Indian theatre actress (1963–2014)

Antonette Pereira (born Antonetta Souza; 6 March 1963 – 6 March 2014), known professionally as Antonette de Calangute, was an Indian theatre actress, and singer who worked on the Konkani stage. A versatile performer, she is best known for her portrayal of tragic characters in tiatr productions.

==Early life==
Antonette Pereira, originally named Antonetta Souza (later Antoneta de Souza), was born on 6 March 1963, in the town of Calangute. She is the daughter of Trindade Souza (later Trindade de Souza) and Matildes Lobo (later Maria Lobo). Pereira has a sister who resides in Mumbai.

==Career==
In the theatrical season of 1978–79, Pereira marked her entry into the world of tiatr. Her debut performance took place in the production titled Sangati (Companion), written and directed by Vitorino Pereira, who would later become her brother-in-law. It was during the rehearsals and performances of this tiatr that Pereira fortuitously encountered Bonifacio "Bonny" Pereira, a fellow member of Vitorino's theatrical ensemble.

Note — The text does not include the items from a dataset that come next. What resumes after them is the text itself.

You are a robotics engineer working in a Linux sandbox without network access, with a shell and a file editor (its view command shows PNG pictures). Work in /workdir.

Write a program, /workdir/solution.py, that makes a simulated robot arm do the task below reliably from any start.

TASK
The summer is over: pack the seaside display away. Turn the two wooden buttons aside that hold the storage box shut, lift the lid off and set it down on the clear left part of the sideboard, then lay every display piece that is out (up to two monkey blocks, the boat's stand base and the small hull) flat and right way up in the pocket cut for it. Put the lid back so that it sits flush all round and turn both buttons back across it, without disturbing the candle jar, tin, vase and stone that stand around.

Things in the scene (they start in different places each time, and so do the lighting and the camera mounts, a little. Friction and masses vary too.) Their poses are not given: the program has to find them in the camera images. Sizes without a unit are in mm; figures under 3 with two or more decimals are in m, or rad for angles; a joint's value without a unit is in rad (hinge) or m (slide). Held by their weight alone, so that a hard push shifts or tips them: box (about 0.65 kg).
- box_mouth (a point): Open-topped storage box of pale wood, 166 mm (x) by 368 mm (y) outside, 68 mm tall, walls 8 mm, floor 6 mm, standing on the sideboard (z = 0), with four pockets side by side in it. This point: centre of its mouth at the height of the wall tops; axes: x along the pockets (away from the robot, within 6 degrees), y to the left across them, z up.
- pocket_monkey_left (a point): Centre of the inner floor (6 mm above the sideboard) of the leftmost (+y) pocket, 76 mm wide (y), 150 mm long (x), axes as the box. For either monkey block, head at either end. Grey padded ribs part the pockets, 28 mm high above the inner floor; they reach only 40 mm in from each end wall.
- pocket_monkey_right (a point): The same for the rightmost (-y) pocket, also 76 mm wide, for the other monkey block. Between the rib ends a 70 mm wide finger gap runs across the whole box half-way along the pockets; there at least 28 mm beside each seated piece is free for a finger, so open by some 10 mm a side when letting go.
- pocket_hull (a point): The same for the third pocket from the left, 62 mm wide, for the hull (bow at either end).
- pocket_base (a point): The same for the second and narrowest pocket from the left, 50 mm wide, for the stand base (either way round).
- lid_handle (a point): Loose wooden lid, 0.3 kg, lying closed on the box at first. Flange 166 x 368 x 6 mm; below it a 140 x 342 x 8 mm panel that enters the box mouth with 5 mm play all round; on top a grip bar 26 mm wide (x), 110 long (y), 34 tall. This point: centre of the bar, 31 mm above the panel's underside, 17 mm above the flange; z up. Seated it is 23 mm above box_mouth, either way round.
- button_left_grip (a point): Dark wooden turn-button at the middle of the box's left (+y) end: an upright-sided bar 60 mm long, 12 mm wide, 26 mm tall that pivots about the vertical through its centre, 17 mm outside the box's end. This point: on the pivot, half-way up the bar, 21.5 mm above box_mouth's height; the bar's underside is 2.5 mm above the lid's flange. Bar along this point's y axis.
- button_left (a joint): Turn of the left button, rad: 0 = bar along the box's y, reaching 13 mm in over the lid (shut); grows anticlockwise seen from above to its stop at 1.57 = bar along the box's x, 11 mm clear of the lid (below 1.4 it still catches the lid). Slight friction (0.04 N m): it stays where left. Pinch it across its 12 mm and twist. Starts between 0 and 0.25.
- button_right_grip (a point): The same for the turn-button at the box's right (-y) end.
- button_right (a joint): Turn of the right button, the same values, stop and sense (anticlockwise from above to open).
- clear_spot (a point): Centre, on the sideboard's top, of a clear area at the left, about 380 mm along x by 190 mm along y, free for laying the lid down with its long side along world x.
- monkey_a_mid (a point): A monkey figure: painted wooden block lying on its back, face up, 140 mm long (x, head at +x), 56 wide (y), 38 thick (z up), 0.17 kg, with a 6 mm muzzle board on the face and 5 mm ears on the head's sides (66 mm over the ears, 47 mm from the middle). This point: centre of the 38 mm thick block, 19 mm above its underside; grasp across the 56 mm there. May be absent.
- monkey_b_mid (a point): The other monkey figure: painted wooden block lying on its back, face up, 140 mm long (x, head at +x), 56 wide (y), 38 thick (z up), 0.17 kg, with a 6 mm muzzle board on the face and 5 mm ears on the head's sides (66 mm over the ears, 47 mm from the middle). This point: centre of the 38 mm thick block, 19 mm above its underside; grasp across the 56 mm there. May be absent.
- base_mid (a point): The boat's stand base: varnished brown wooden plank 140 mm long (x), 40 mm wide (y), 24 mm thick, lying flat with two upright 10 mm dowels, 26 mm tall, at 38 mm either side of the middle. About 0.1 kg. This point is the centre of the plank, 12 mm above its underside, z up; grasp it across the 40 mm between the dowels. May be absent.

Vitorino, in need of two talented female artistes for his production, bestowed one of the roles upon Pereira. Hailing from the locale of Calangute, Pereira had already established herself as a seasoned stage performer, having previously showcased her acting prowess in shows curated by Danny de Ribandar. Bonded by their shared geographical roots, Bonny frequently accompanied Pereira to the rehearsals via public transportation. Together, they embarked on a journey, collaborating on the performance of Sangati. The depth of their connection steadily grew over the course of five years, culminating in the sacred union of marriage in 1984, as they solemnized their commitment to one another through the sacrament of Holy Matrimony.

Pereira highlighted the benefits of working as a couple, noting that it allows for joint travel and reduces reliance on others. This eliminates the need for the director to personally transport or arrange transportation for the couple, as they can handle their own logistics. Additionally, Pereira mentioned the emotional support that comes from sharing the highs and lows of their professional journey with a spouse who is also a member of the same troupe.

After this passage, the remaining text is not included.